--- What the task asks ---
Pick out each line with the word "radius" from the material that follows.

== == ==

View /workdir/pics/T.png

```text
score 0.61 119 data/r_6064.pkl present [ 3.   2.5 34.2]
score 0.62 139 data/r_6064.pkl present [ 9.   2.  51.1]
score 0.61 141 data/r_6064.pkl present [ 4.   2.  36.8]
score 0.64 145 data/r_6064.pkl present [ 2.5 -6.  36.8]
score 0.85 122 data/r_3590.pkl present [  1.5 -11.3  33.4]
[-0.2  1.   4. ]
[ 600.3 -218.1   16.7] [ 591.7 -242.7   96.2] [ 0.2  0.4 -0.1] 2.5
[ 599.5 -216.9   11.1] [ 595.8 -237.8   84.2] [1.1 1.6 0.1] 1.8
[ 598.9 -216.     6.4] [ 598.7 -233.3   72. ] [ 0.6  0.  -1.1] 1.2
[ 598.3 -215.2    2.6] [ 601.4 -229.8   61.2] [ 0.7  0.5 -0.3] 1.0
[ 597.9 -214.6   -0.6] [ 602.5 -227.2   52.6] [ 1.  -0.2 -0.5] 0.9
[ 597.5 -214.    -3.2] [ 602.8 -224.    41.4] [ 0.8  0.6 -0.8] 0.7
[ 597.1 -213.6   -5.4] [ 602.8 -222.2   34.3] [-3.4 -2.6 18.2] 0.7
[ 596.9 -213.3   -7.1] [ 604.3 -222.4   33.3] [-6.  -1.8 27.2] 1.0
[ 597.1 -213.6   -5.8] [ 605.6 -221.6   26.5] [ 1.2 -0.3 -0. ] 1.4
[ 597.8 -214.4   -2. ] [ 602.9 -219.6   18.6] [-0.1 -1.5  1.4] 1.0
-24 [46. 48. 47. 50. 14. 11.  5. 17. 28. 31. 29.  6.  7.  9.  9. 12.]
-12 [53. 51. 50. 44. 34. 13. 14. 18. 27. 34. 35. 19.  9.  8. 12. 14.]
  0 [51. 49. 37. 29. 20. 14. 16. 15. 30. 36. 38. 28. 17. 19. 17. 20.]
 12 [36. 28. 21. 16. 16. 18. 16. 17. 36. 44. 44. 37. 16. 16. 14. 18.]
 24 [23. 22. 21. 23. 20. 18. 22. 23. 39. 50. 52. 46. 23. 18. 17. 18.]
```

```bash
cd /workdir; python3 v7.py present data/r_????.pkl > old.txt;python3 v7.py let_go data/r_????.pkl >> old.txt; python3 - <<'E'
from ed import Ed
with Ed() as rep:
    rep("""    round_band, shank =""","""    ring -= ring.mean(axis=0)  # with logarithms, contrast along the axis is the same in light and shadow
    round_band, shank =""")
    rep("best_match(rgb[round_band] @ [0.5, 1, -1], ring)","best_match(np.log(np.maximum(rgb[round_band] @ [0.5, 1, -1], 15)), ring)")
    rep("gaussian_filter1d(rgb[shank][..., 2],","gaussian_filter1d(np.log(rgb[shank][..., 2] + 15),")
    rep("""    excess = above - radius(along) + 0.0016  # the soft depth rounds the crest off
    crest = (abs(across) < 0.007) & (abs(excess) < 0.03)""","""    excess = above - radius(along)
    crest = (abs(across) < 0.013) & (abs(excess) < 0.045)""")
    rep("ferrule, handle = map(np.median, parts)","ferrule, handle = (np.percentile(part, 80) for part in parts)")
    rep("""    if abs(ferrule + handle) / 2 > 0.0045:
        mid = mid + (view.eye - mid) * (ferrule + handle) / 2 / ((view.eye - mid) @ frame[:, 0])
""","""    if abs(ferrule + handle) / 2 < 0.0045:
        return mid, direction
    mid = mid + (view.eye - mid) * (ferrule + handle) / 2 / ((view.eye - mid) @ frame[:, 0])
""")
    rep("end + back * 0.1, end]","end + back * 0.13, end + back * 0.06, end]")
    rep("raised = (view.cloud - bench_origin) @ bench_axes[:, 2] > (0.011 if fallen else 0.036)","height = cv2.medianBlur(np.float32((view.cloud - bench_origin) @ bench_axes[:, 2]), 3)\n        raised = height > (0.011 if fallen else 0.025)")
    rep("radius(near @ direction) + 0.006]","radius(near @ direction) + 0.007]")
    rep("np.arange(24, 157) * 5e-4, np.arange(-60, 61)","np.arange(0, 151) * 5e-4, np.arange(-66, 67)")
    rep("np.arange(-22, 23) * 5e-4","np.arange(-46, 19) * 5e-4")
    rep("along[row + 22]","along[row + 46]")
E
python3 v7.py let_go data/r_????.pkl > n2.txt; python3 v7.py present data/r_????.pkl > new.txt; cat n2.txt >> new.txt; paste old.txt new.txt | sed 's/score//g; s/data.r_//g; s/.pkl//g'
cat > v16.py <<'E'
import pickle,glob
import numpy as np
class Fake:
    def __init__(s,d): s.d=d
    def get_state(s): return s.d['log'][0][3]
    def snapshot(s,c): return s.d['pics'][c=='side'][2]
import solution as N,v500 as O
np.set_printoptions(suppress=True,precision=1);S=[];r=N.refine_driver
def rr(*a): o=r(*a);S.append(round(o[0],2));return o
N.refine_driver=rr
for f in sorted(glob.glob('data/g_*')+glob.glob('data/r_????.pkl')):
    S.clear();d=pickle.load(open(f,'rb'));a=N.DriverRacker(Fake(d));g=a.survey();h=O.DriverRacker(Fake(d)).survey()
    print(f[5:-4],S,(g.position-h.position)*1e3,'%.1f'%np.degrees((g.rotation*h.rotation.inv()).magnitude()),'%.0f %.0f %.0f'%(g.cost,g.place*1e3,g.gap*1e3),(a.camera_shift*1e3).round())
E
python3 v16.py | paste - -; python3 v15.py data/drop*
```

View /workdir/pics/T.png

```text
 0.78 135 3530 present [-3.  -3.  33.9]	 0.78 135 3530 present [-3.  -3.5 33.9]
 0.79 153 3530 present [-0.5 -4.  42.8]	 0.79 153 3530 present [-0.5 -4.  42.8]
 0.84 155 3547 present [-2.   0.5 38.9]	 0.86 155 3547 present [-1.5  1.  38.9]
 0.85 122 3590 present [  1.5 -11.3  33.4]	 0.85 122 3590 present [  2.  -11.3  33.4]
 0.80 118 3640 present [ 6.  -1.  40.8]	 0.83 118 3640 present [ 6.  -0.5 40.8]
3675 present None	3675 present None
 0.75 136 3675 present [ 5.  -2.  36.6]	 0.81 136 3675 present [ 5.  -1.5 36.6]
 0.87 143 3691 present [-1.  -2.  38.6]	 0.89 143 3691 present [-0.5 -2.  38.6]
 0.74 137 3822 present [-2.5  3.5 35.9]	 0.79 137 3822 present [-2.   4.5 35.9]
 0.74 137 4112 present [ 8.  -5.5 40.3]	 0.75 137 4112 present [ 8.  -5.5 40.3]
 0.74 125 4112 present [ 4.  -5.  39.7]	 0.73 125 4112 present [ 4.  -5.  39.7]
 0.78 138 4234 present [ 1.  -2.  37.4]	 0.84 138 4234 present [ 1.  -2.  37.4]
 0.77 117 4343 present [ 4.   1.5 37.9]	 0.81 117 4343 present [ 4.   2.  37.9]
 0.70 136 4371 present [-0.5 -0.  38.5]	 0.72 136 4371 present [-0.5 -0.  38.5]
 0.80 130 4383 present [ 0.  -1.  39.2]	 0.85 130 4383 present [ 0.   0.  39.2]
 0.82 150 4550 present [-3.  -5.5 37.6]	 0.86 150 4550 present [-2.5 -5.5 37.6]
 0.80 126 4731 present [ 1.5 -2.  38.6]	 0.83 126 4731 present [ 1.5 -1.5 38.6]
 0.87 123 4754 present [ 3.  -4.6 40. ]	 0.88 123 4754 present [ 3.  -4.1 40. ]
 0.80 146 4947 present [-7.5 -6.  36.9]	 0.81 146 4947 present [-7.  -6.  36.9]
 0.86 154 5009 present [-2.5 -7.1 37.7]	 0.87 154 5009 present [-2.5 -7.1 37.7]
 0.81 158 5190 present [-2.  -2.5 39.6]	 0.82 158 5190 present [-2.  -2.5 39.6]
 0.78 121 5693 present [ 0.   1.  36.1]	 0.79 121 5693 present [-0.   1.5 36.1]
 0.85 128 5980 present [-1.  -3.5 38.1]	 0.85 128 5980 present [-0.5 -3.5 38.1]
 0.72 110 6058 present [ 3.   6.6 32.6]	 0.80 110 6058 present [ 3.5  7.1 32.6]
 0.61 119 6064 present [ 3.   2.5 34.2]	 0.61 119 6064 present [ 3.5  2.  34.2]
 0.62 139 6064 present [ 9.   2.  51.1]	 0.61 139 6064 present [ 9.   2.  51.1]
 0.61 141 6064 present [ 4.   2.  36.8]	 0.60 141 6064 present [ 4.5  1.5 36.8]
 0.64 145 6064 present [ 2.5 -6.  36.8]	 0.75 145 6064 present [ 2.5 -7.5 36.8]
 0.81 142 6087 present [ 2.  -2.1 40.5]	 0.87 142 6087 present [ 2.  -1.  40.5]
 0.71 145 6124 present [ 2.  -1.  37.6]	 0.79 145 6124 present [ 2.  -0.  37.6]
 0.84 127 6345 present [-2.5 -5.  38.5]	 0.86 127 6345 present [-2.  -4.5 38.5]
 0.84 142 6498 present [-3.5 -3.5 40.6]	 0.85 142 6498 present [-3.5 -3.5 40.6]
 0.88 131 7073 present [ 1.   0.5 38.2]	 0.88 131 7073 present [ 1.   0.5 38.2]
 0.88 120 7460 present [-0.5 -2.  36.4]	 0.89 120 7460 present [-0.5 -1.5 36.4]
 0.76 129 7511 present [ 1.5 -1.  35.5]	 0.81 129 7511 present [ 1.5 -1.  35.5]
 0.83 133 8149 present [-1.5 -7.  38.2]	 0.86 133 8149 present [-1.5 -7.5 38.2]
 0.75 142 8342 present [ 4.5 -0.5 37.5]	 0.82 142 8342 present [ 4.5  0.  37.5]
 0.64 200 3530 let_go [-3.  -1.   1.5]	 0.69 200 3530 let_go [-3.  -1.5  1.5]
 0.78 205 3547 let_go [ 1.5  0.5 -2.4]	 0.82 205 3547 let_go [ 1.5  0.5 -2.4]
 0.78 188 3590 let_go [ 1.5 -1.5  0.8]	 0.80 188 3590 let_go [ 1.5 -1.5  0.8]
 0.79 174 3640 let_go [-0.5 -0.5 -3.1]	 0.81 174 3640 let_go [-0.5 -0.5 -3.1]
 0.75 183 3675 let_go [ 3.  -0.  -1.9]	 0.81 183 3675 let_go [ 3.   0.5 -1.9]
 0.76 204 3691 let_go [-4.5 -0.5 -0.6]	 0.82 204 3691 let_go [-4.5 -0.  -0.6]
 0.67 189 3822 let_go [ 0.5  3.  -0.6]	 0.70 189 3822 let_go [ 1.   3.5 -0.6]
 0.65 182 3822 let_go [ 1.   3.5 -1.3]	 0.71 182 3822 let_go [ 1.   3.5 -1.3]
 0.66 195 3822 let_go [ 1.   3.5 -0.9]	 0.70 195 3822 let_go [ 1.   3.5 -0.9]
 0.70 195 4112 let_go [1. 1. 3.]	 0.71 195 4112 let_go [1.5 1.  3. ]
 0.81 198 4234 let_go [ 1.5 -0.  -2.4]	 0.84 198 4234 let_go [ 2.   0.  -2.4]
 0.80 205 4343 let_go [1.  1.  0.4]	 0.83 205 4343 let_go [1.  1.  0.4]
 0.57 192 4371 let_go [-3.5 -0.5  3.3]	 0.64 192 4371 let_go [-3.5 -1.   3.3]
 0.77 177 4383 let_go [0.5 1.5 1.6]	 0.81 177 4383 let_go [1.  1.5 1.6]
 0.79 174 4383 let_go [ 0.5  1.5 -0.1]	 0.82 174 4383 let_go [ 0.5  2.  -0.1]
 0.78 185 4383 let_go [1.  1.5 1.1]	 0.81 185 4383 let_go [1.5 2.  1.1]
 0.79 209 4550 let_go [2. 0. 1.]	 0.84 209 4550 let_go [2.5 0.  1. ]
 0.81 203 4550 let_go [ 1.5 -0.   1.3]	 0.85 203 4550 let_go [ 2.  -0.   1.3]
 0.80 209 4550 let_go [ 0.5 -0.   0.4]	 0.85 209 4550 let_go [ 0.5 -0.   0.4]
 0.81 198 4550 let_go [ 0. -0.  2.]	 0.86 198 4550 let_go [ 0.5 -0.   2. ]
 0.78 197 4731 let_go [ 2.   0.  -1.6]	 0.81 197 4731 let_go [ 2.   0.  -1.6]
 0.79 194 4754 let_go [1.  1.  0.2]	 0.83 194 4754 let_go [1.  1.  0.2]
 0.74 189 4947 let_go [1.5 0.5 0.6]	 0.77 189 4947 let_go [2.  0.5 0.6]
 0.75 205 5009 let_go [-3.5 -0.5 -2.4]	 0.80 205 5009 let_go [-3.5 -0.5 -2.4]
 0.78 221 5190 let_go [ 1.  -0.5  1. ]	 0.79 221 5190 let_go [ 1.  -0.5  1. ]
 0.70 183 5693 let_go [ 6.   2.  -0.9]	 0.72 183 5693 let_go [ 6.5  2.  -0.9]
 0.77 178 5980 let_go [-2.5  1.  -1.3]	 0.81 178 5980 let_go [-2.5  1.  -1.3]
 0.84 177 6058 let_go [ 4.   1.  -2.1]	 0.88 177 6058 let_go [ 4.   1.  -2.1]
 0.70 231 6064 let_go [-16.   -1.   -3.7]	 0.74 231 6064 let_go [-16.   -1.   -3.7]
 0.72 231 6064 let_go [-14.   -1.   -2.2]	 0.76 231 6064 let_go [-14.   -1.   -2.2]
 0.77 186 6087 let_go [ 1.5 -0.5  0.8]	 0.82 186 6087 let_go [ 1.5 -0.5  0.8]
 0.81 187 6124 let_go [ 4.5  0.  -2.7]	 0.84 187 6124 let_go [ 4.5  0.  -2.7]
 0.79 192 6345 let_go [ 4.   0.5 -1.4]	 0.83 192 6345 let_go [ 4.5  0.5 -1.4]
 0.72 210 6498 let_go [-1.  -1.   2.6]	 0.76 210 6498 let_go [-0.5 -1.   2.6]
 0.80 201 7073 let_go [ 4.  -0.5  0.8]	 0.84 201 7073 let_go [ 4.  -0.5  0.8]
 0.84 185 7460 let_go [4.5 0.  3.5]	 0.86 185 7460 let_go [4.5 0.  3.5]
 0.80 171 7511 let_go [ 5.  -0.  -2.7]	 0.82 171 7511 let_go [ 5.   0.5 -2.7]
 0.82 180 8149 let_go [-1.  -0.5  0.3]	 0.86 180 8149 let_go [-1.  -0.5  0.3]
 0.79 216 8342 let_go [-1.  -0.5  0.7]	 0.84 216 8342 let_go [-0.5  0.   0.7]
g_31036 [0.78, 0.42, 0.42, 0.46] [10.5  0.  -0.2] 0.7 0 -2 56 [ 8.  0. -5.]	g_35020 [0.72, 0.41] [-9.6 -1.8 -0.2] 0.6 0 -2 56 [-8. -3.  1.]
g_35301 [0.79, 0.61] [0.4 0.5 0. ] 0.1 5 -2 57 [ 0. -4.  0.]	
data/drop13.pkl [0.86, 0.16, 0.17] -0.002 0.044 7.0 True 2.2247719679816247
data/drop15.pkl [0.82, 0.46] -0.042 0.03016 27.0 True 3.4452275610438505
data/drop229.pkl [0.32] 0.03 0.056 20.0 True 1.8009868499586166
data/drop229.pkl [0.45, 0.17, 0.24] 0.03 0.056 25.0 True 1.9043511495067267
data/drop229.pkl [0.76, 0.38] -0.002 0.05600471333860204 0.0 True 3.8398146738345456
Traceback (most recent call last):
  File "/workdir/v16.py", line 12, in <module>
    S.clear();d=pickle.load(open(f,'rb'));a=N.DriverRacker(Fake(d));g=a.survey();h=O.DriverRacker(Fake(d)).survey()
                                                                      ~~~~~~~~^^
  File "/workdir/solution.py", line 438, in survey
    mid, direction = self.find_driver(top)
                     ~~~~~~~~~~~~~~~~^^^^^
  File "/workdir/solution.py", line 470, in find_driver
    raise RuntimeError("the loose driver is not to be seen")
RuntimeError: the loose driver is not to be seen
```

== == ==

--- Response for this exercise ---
    rep("""    excess = above - radius(along) + 0.0016  # the soft depth rounds the crest off
    crest = (abs(across) < 0.007) & (abs(excess) < 0.03)""","""    excess = above - radius(along)
    rep("radius(near @ direction) + 0.006]","radius(near @ direction) + 0.007]")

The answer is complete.